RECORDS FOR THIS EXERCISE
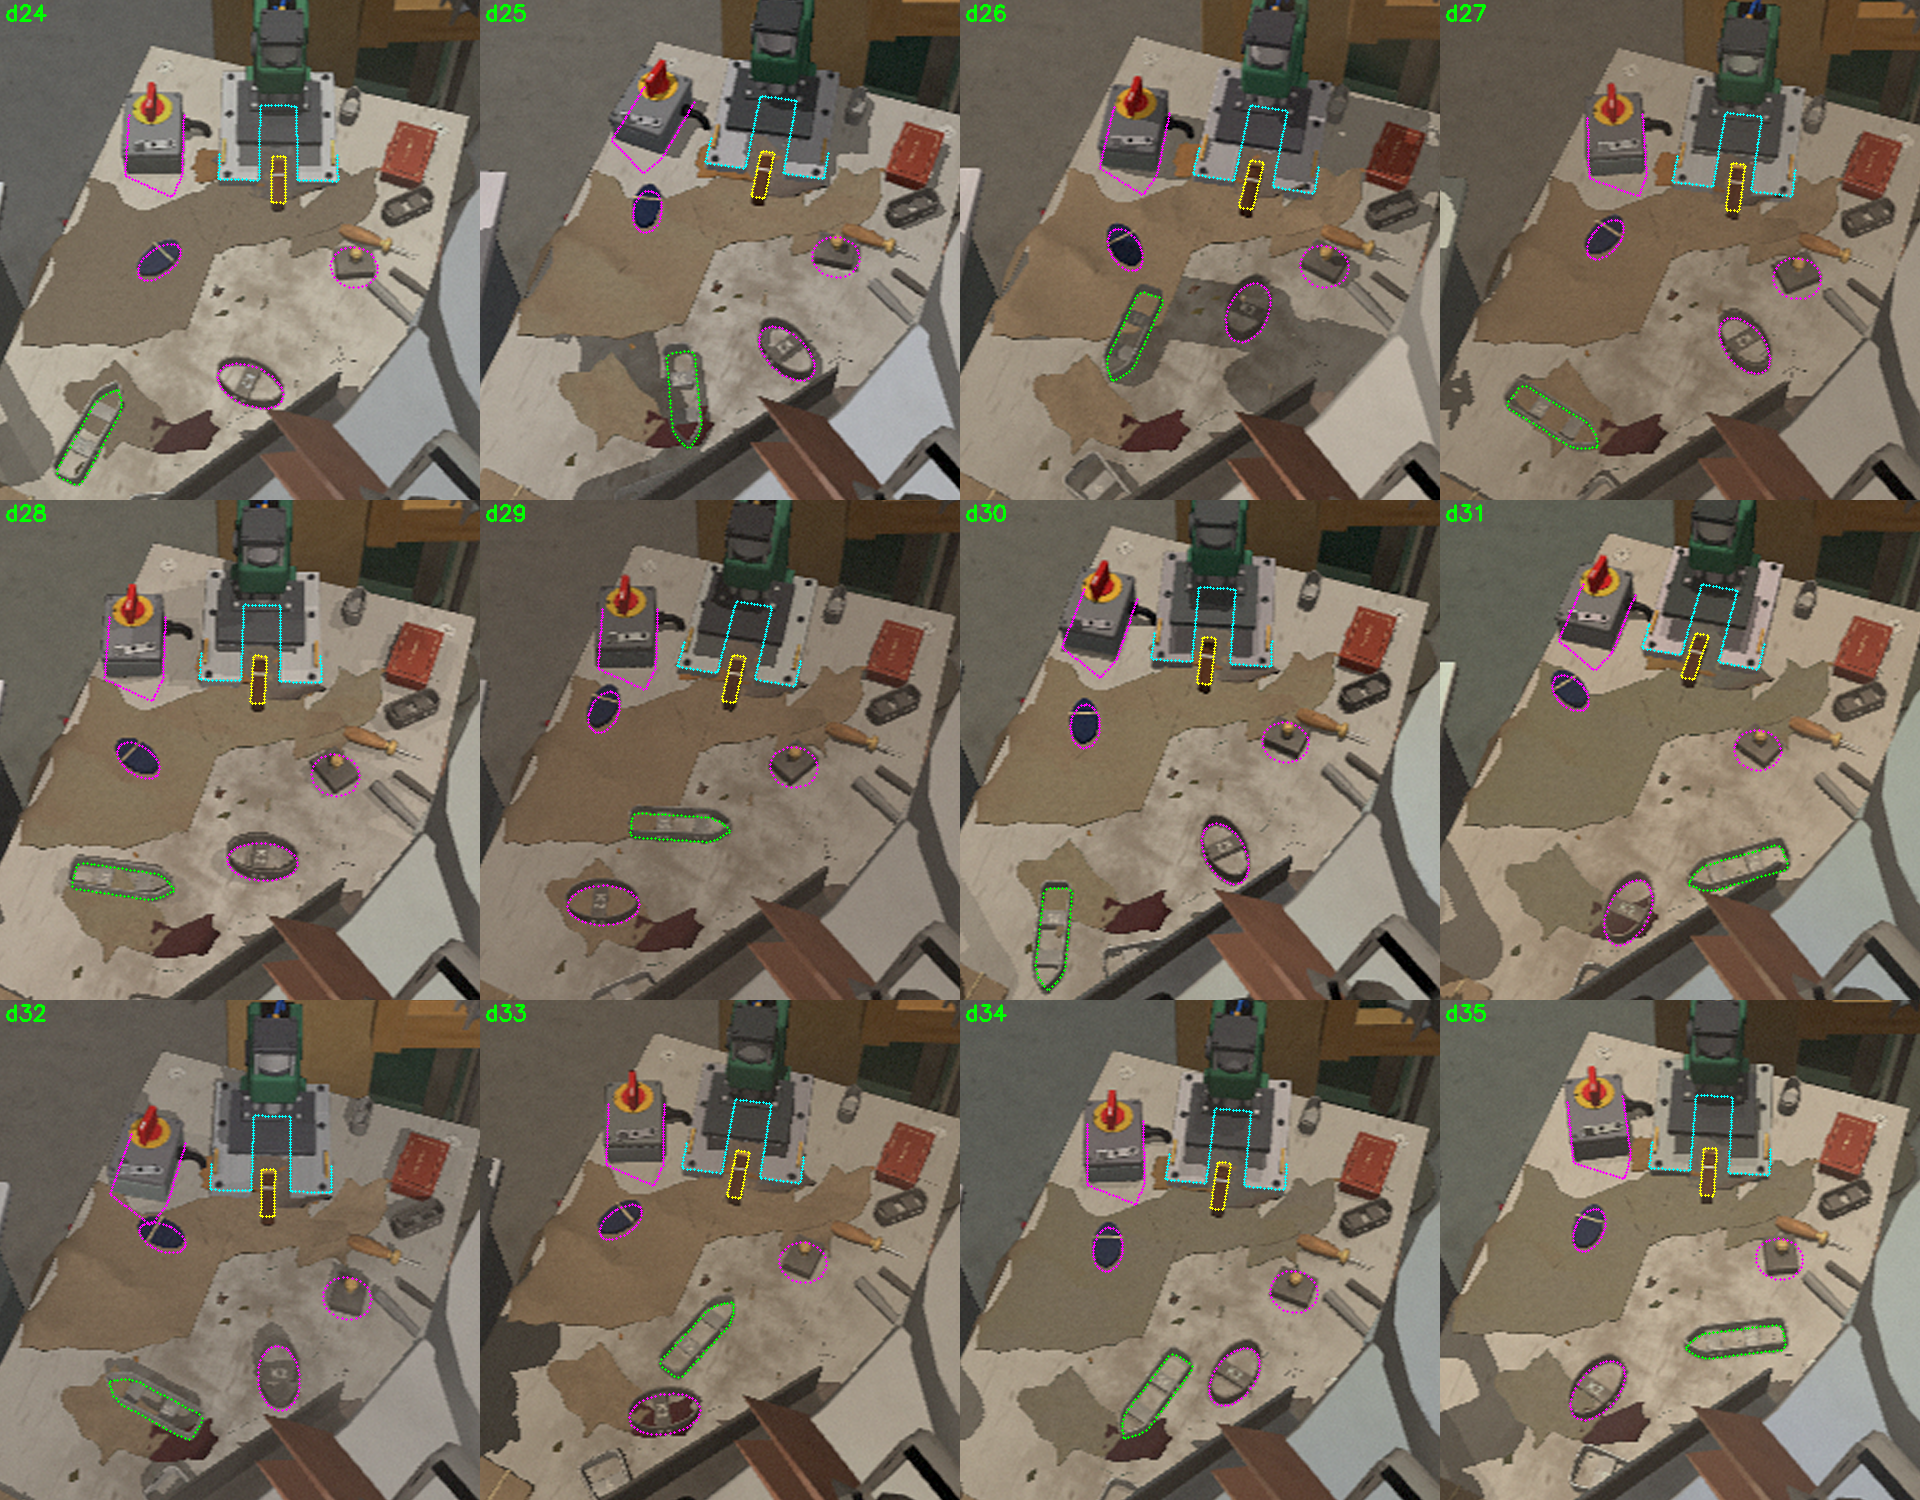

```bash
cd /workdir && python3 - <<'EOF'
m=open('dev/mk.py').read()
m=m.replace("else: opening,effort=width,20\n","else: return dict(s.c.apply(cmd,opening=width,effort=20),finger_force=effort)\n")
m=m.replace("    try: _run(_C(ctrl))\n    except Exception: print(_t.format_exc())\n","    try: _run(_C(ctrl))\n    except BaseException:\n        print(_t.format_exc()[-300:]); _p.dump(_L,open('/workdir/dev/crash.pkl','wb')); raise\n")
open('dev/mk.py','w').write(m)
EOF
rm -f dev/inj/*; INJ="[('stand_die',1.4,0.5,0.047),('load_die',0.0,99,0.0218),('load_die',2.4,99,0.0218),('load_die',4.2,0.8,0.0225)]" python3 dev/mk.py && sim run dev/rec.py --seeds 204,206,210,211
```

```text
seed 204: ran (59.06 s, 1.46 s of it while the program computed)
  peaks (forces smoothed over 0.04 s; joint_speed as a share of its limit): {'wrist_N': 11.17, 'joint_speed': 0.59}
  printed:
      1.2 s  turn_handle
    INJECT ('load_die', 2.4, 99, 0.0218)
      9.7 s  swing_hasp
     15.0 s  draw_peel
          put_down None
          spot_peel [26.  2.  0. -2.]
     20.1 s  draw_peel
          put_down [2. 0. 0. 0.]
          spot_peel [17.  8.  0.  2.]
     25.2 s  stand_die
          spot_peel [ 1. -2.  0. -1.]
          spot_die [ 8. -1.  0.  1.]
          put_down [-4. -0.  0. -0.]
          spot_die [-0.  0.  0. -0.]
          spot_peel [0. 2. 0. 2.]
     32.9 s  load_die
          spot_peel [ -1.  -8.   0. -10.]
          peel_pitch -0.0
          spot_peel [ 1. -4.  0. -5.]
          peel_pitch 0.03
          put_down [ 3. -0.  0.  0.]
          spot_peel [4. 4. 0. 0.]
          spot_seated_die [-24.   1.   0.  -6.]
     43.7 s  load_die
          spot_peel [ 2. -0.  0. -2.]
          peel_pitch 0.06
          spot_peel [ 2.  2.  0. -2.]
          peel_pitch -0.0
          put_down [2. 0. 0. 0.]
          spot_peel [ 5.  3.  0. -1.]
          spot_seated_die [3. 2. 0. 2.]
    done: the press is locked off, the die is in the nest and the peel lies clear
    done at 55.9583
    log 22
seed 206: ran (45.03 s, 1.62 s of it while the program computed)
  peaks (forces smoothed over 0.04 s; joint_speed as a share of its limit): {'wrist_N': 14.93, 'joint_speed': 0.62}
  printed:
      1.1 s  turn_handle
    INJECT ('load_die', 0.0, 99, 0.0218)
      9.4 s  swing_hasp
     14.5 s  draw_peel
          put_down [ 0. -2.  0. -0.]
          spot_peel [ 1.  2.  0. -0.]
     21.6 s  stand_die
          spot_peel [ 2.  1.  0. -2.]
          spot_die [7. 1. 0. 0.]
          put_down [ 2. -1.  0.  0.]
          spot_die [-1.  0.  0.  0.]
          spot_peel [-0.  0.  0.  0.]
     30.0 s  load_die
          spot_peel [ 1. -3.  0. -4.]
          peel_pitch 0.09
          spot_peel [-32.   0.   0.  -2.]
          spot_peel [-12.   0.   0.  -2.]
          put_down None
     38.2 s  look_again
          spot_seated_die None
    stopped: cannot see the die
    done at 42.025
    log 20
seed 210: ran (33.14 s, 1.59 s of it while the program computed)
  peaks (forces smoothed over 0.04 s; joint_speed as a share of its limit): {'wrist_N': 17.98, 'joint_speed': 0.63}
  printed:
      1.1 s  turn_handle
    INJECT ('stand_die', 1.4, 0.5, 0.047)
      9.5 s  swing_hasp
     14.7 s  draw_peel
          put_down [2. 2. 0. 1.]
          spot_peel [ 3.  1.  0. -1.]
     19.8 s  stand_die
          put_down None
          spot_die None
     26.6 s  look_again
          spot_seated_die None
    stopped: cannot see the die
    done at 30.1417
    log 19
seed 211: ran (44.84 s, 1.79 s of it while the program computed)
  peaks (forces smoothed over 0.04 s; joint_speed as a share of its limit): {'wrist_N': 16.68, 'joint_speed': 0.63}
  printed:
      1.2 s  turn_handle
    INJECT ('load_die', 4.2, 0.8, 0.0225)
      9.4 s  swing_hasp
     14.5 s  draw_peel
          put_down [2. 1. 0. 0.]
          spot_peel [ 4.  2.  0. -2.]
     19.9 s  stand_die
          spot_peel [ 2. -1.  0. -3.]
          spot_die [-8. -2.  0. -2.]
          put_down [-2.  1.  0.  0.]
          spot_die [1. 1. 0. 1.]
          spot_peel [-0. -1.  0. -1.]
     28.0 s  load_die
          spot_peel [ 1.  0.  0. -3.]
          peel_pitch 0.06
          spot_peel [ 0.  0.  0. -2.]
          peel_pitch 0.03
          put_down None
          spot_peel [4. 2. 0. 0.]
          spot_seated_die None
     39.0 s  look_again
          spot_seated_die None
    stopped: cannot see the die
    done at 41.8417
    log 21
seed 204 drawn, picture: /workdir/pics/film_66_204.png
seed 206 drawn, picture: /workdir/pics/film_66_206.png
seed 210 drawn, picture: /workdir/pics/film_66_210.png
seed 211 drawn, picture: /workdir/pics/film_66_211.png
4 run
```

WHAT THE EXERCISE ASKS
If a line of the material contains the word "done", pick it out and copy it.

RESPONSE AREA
    done: the press is locked off, the die is in the nest and the peel lies clear
    done at 55.9583
    done at 42.025
    done at 30.1417
    done at 41.8417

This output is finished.